Во время краткого мгновения, когда вспышка освещала сцену, тостер, не перестававший обшаривать взглядом деревья, сумел различить неясную тень… совсем скомканную… которая могла быть пледом. Тостер дождался еще одной вспышки, и… это точно был желтый плед, зацепившийся за одну из самых высоких ветвей.
Когда все узнали, что плед неподалеку, гроза перестала казаться им такой угрожающей, хотя они и не понимали, каким образом помочь ему выбраться из этого затруднительного положения. Дождь досаждал по-прежнему, но самая тяжелая тоска отступила. Вспышки молнии теперь были скорее желанными, чем пугающими. Их свет позволял увидеть плед, полоскаемый ветром и вцепившийся мертвой хваткой в ветку дуба высоко над ними. Как могли они предаваться унынию или хотя бы тревоге за его судьбу при мысли о том, какой страх должен был испытывать сам плед?

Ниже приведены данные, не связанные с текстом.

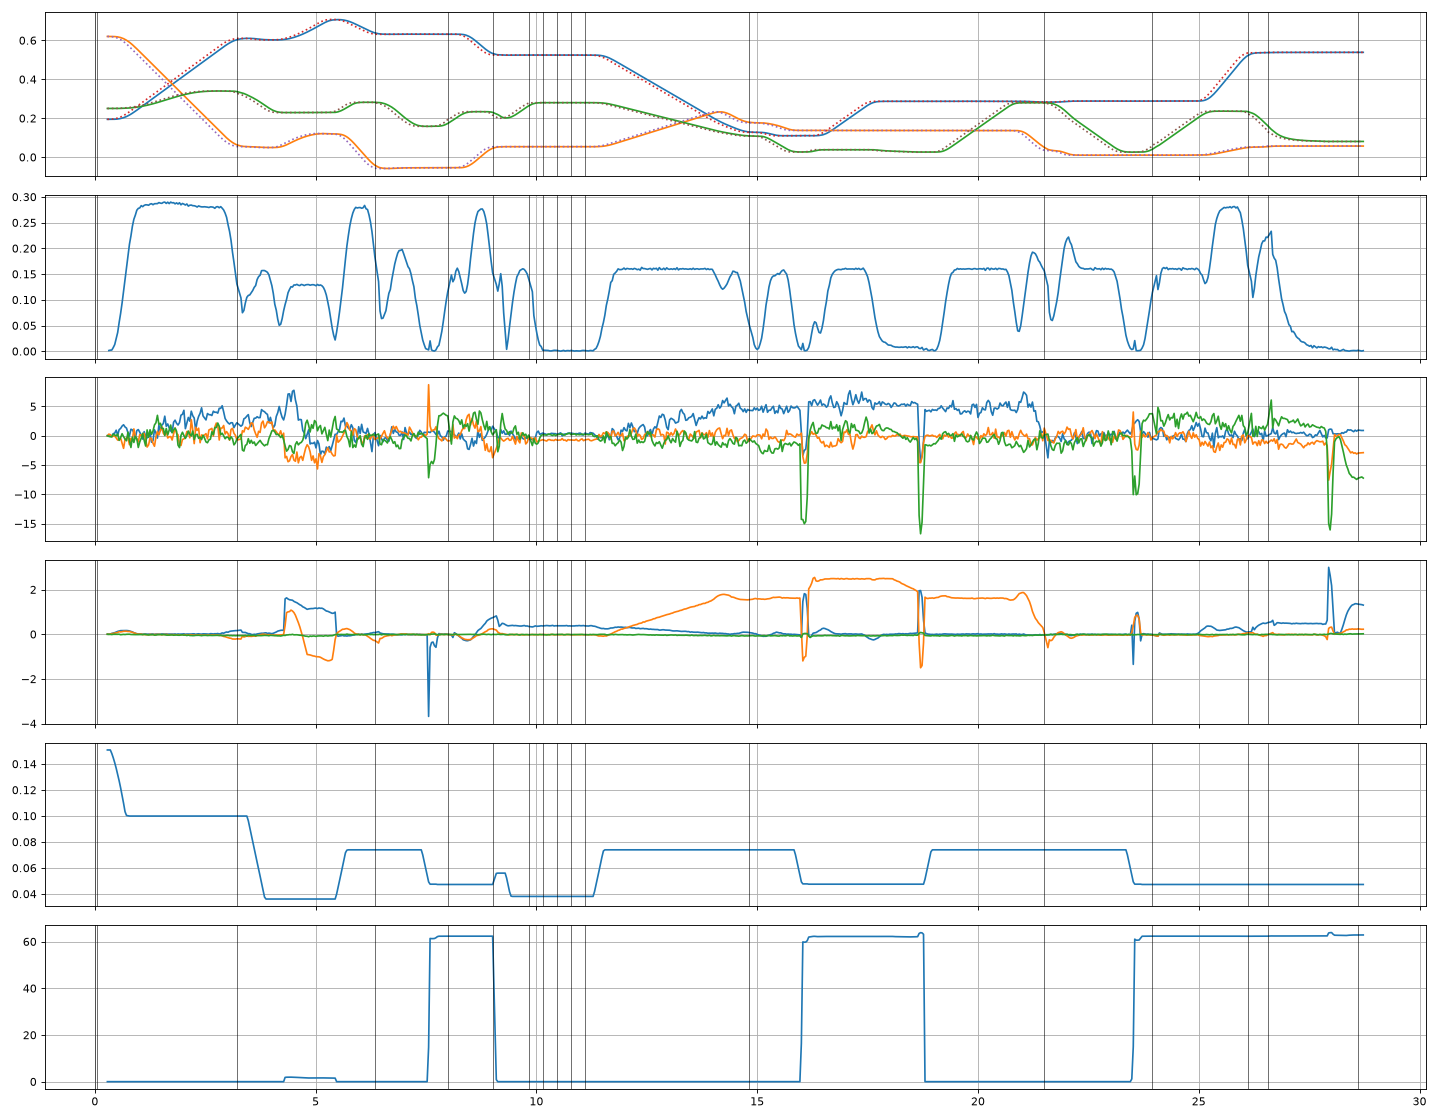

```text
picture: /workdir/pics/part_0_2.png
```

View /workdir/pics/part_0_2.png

Наутро гроза закончилась. Радио позвало плед на полной громкости, но он не откликался.
На короткое мгновение тостер ощутил глубокую тоску, испугавшись, что их друг перестал функционировать, но радио не прекращало свои призывы и, наконец, плед ответил им, слегка шевельнув истрепанным мокрым уголком.
— ВЫ МОЖЕТЕ СПУСКАТЬСЯ, — кричало радио, — ГРОЗА ЗАКОНЧИЛАСЬ!
— Не получится, — слабым голосом произнес плед. — Я зацепился. Я не в состоянии спуститься.